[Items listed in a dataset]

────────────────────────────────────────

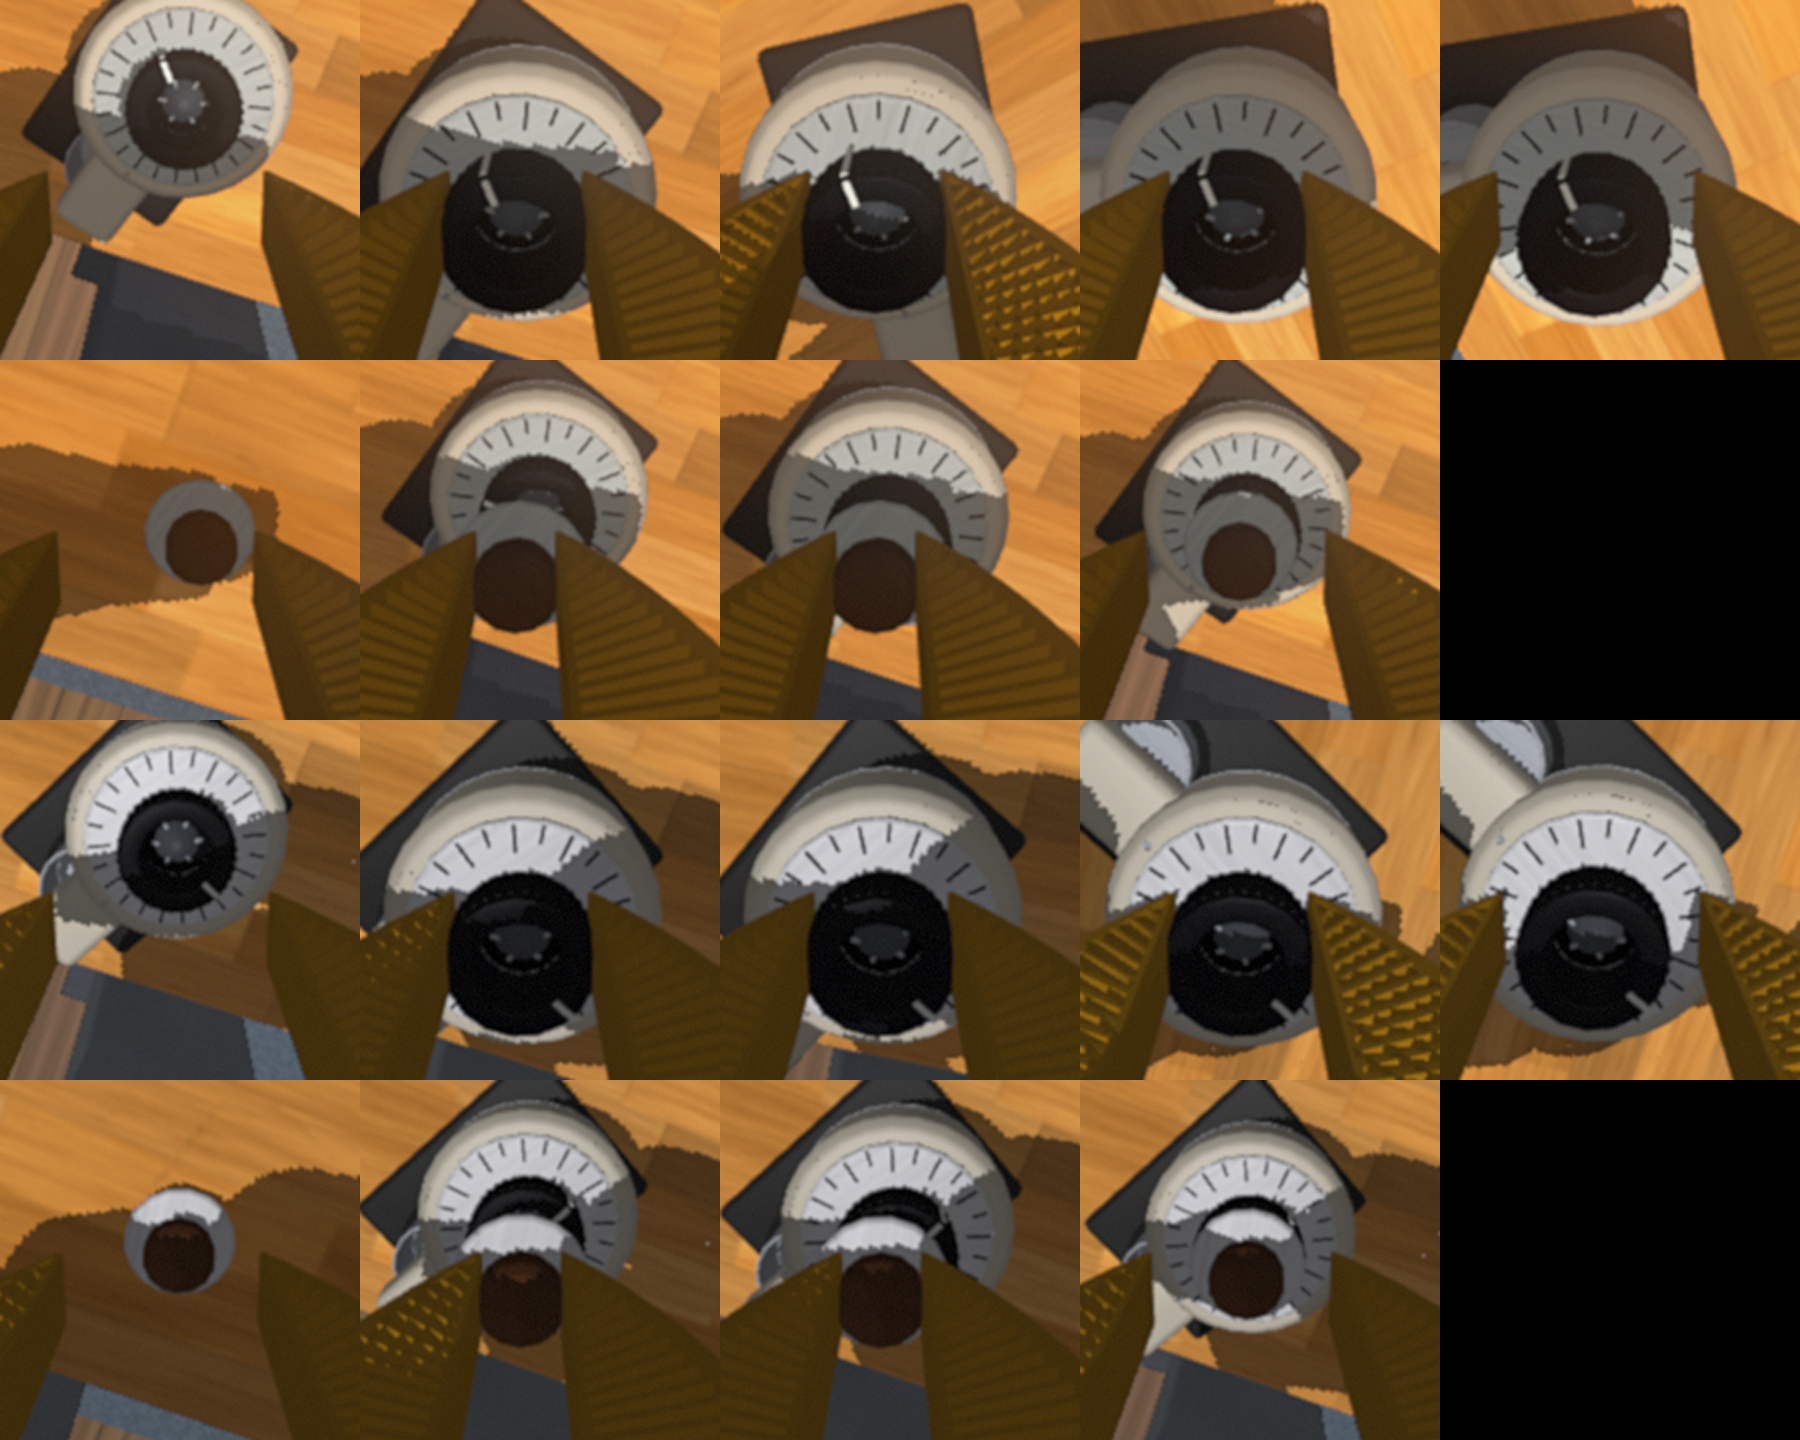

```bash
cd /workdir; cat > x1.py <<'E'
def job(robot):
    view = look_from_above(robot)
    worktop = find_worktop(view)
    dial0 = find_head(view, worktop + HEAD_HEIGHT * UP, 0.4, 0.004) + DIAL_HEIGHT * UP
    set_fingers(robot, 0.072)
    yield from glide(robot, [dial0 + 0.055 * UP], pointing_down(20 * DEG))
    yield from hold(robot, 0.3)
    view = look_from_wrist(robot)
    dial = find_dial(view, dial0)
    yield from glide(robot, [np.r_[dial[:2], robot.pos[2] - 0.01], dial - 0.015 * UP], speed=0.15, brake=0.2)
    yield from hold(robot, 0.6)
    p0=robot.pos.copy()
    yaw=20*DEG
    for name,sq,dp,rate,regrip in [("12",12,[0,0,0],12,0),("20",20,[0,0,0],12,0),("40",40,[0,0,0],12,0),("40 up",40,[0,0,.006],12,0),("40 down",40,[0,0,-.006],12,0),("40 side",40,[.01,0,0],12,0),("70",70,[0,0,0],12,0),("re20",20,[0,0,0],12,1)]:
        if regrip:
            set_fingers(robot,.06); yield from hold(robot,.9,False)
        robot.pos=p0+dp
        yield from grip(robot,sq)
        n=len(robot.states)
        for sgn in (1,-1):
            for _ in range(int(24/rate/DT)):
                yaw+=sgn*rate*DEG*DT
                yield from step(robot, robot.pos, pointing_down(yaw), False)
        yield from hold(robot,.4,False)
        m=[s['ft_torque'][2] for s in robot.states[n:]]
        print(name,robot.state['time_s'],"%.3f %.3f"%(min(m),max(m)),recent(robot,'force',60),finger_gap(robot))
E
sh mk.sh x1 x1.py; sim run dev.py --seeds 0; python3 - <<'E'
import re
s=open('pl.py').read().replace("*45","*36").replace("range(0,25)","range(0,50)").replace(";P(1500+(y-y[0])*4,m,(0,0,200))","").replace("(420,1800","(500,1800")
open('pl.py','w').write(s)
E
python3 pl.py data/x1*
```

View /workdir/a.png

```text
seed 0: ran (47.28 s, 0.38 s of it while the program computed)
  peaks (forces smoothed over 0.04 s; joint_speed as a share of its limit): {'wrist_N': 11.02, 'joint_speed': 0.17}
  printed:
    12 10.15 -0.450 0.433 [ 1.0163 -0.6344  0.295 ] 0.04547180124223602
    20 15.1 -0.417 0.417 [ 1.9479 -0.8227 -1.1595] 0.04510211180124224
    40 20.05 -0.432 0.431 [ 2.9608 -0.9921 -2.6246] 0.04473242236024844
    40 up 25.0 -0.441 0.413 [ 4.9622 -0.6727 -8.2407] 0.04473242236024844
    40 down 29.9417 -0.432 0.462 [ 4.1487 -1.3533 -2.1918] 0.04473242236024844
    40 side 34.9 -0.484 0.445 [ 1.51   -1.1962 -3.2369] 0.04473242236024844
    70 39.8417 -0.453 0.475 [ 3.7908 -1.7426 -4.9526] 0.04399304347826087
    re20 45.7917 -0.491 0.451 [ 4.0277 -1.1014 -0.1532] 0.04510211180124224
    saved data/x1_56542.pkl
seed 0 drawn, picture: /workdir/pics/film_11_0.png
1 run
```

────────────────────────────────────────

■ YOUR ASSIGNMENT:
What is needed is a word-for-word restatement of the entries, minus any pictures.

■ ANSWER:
```bash
cd /workdir; cat > x1.py <<'E'
def job(robot):
    view = look_from_above(robot)
    worktop = find_worktop(view)
    dial0 = find_head(view, worktop + HEAD_HEIGHT * UP, 0.4, 0.004) + DIAL_HEIGHT * UP
    set_fingers(robot, 0.072)
    yield from glide(robot, [dial0 + 0.055 * UP], pointing_down(20 * DEG))
    yield from hold(robot, 0.3)
    view = look_from_wrist(robot)
    dial = find_dial(view, dial0)
    yield from glide(robot, [np.r_[dial[:2], robot.pos[2] - 0.01], dial - 0.015 * UP], speed=0.15, brake=0.2)
    yield from hold(robot, 0.6)
    p0=robot.pos.copy()
    yaw=20*DEG
    for name,sq,dp,rate,regrip in [("12",12,[0,0,0],12,0),("20",20,[0,0,0],12,0),("40",40,[0,0,0],12,0),("40 up",40,[0,0,.006],12,0),("40 down",40,[0,0,-.006],12,0),("40 side",40,[.01,0,0],12,0),("70",70,[0,0,0],12,0),("re20",20,[0,0,0],12,1)]:
        if regrip:
            set_fingers(robot,.06); yield from hold(robot,.9,False)
        robot.pos=p0+dp
        yield from grip(robot,sq)
        n=len(robot.states)
        for sgn in (1,-1):
            for _ in range(int(24/rate/DT)):
                yaw+=sgn*rate*DEG*DT
                yield from step(robot, robot.pos, pointing_down(yaw), False)
        yield from hold(robot,.4,False)
        m=[s['ft_torque'][2] for s in robot.states[n:]]
        print(name,robot.state['time_s'],"%.3f %.3f"%(min(m),max(m)),recent(robot,'force',60),finger_gap(robot))
E
sh mk.sh x1 x1.py; sim run dev.py --seeds 0; python3 - <<'E'
import re
s=open('pl.py').read().replace("*45","*36").replace("range(0,25)","range(0,50)").replace(";P(1500+(y-y[0])*4,m,(0,0,200))","").replace("(420,1800","(500,1800")
open('pl.py','w').write(s)
E
python3 pl.py data/x1*
```

View /workdir/a.png

```text
seed 0: ran (47.28 s, 0.38 s of it while the program computed)
  peaks (forces smoothed over 0.04 s; joint_speed as a share of its limit): {'wrist_N': 11.02, 'joint_speed': 0.17}
  printed:
    12 10.15 -0.450 0.433 [ 1.0163 -0.6344  0.295 ] 0.04547180124223602
    20 15.1 -0.417 0.417 [ 1.9479 -0.8227 -1.1595] 0.04510211180124224
    40 20.05 -0.432 0.431 [ 2.9608 -0.9921 -2.6246] 0.04473242236024844
    40 up 25.0 -0.441 0.413 [ 4.9622 -0.6727 -8.2407] 0.04473242236024844
    40 down 29.9417 -0.432 0.462 [ 4.1487 -1.3533 -2.1918] 0.04473242236024844
    40 side 34.9 -0.484 0.445 [ 1.51   -1.1962 -3.2369] 0.04473242236024844
    70 39.8417 -0.453 0.475 [ 3.7908 -1.7426 -4.9526] 0.04399304347826087
    re20 45.7917 -0.491 0.451 [ 4.0277 -1.1014 -0.1532] 0.04510211180124224
    saved data/x1_56542.pkl
seed 0 drawn, picture: /workdir/pics/film_11_0.png
1 run
```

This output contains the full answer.